Public statements from the office on the Tuskegee closure since May 17: None.
Press releases on the figures.house.gov listing page since February 3, 2026: None visible. 113 days and counting.
The Wilcox parallel continues to hold.
The closure in Wilcox County on March 20 is running on the same arc. 67 days into that closure being real, Representative Sewell’s office has issued no substantive follow-up either. Two rural Black Belt dialysis closures. Two Democratic incumbents in neighboring districts. Two announcement releases. Zero substantive follow-up at the closure date or in the months since on either side. This is not a one-district story. It is a pattern that crosses district lines.
Tuesday — the cycle resumes.
Today is the first business day after the long holiday weekend. The press releases page on figures.house.gov stands where it did Friday. The schedule shows no public Macon County event. The closure remains closed. The follow-up has not arrived. Watch what the office does — or does not — with this week. Watch the press releases page. Watch the schedule. Count the days as carefully as you would count votes.

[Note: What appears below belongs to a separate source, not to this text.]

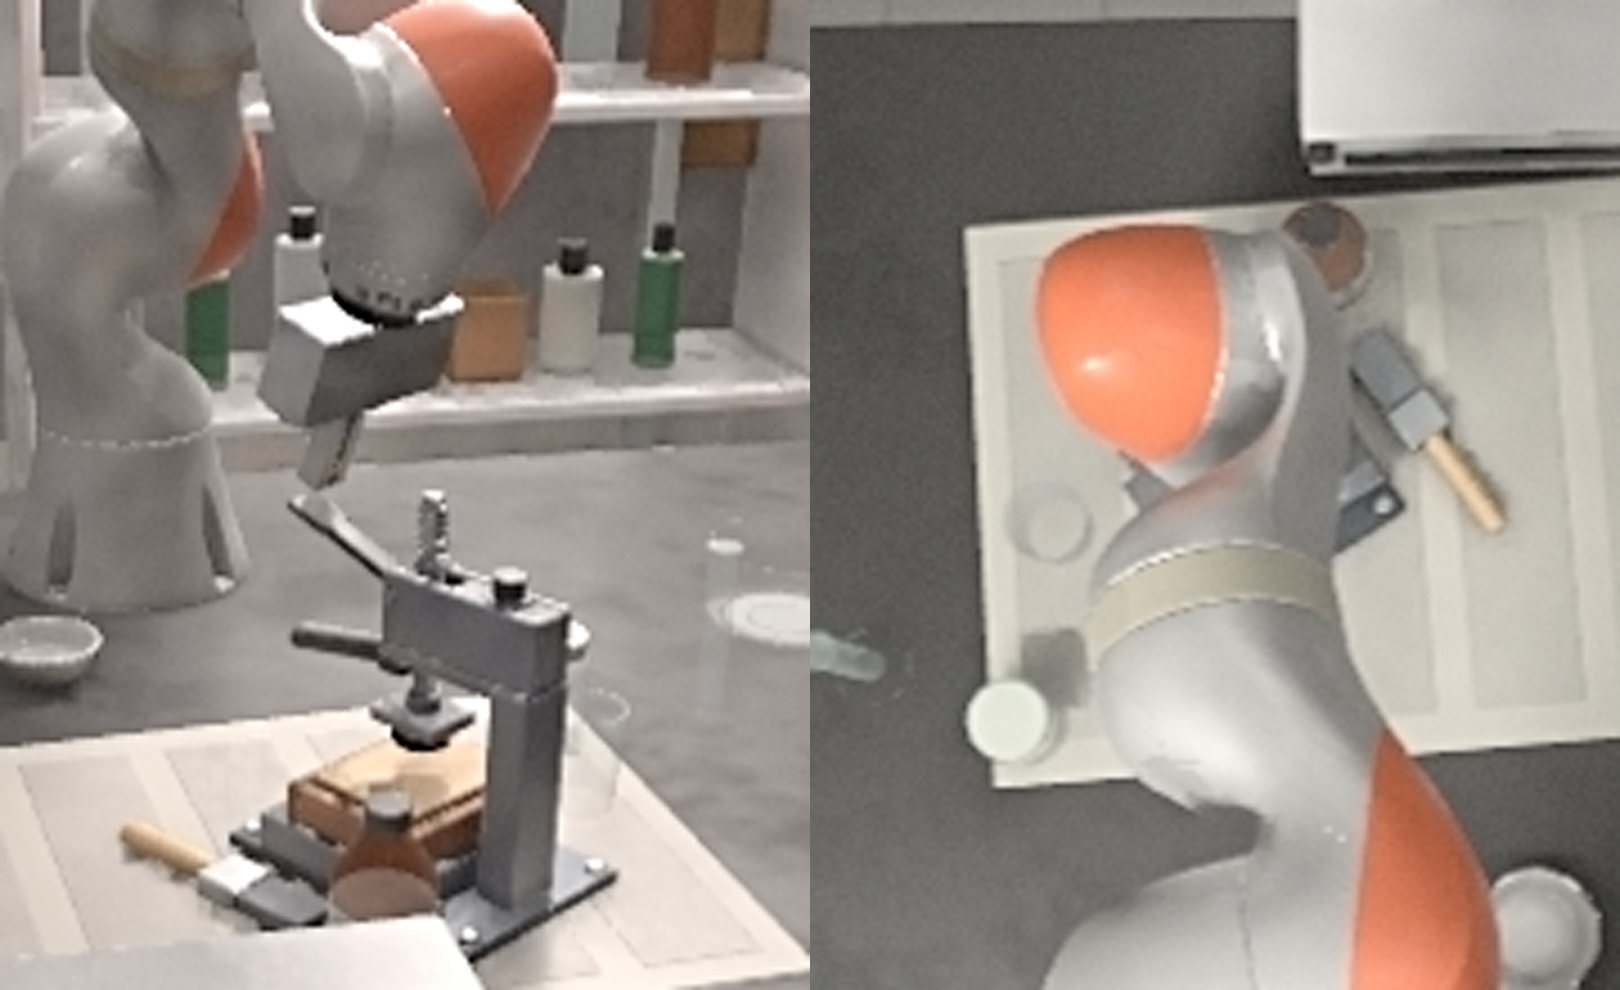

The press cycle that paused for the holiday restarts today. The first reporter to ask the question of whether the office has anything to say about the closure on Day 9 will produce the news story for this week.
Three things to carry into this week.
Vote on August 11. Plurality math means every single ballot is the result. There is no later round. There is the day, and there is the count.
Track the silence. Day 9 today. Day fifteen next Monday. Day twenty-two the Monday after that. The chair is empty. The follow-up has not arrived. Count what does not happen as carefully as what does.
Carry the Tuskegee fact. A dialysis center in Tuskegee closed on May 17 and the office that represents Tuskegee has not spoken about it in 69 days. Anyone you talk to in District 2 should know this. The fact does the work.